I am trying to fix an issue with running out of memory, and I want to know whether I need to change these settings in the default configurations file (spark-defaults.conf
) in the spark home folder. Or, if I can set them in the code.
I saw this question PySpark: java.lang.OutofMemoryError: Java heap space and it says that it depends on if I'm running in client
mode. I'm running spark on a cluster and monitoring it using standalone.
But, how do I figure out if I'm running spark in client
mode?
If you are running an interactive shell, e.g. pyspark
(CLI or via an IPython notebook), by default you are running in client
mode. You can easily verify that you cannot run pyspark
or any other interactive shell in cluster
mode:
$ pyspark --master yarn --deploy-mode cluster
Python 2.7.11 (default, Mar 22 2016, 01:42:54)

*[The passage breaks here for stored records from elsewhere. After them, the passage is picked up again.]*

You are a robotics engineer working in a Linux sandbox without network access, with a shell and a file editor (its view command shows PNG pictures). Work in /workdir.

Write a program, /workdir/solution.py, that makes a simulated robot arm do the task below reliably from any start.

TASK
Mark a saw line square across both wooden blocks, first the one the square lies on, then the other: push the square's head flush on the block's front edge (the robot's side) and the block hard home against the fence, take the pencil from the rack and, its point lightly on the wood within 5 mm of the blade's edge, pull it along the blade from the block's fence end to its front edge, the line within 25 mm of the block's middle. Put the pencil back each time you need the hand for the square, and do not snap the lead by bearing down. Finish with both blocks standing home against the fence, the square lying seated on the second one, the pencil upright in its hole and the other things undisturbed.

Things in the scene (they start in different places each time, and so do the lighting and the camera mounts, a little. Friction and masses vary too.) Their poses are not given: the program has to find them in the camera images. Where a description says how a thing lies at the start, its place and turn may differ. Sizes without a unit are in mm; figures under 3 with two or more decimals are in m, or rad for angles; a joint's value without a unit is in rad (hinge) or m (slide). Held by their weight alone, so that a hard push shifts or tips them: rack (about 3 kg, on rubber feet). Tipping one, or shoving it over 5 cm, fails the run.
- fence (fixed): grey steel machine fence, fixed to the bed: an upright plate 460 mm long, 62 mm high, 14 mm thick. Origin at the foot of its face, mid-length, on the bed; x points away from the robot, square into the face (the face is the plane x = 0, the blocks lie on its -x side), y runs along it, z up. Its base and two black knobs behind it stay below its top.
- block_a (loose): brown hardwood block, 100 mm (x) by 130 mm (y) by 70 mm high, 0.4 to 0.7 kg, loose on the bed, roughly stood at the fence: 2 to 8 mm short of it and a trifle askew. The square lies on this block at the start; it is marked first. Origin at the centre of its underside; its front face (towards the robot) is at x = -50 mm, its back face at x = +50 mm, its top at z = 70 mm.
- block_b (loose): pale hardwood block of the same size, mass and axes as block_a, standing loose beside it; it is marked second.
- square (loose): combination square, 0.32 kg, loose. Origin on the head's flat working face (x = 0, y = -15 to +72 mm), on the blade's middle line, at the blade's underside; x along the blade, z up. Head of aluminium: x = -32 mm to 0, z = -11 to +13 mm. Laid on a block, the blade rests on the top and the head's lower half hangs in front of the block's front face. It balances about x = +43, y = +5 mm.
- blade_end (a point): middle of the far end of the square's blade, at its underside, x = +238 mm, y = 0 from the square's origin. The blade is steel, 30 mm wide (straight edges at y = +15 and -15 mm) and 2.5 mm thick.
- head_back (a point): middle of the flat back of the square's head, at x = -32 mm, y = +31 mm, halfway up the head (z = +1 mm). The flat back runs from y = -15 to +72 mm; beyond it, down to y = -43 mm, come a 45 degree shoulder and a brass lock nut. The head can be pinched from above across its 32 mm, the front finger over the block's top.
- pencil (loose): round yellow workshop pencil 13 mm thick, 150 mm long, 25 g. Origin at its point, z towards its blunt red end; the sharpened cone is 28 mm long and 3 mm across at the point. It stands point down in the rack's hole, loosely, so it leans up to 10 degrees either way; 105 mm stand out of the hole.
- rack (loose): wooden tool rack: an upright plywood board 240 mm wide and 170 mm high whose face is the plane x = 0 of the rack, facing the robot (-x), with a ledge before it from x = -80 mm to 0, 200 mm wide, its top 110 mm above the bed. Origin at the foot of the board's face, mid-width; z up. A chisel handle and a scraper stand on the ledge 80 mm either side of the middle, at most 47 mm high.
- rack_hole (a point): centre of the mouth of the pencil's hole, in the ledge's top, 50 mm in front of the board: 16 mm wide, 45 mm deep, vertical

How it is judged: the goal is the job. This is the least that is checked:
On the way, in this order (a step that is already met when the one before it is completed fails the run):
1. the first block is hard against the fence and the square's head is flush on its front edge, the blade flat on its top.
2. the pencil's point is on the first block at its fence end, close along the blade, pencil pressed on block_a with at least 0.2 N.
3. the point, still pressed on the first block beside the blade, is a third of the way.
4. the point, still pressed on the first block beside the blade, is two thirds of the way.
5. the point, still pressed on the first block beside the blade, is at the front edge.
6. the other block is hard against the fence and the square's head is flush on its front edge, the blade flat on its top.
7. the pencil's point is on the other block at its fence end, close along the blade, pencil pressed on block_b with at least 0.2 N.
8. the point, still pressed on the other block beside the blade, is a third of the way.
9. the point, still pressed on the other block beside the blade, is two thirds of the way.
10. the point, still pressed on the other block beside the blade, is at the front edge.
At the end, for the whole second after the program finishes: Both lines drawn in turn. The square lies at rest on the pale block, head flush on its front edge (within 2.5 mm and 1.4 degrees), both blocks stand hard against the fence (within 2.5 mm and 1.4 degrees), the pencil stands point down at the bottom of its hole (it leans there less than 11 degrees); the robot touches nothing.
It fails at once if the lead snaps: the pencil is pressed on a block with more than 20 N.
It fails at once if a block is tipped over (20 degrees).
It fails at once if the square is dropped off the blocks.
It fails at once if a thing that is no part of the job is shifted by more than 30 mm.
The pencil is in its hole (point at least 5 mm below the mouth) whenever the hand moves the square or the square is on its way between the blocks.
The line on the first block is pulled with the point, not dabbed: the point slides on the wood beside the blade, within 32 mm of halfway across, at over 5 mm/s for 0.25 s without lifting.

[GCC Intel(R) C++ gcc 4.8 mode] on linux2
Type "help", "copyright", "credits" or "license" for more information.
Error: Cluster deploy mode is not applicable to Spark shells.
$ spark-shell --master yarn --deploy-mode cluster
Error: Cluster deploy mode is not applicable to Spark shells.
Examining the contents of the bin/pyspark
file may be instructive, too - here is the final line (which is the actual executable):
$ pwd
/home/ctsats/spark-1.6.1-bin-hadoop2.6
$ cat bin/pyspark
[...]
exec "${SPARK_HOME}"/bin/spark-submit pyspark-shell-main --name "PySparkShell" "$@"
i.e. pyspark
is actually a script run by spark-submit
and given the name PySparkShell
, by which you can find it in the Spark History Server UI; and since it is run like that, it goes by whatever arguments (or defaults) are included with its spark-submit
command.
Since sc.deployMode
is not available in PySpark, you could check spark.submit.deployMode
scala> sc.getConf.get("spark.submit.deployMode")
res0: String = client
This is not available in PySpark
Use sc.deployMode
scala> sc.deployMode
res0: String = client
scala> sc.version
res1: String = 2.1.0-SNAPSHOT
As of Spark 2+ the below works.
for item in spark.sparkContext.getConf().getAll():print(item)
(u'spark.submit.deployMode', u'client') # will be one of the items in the list.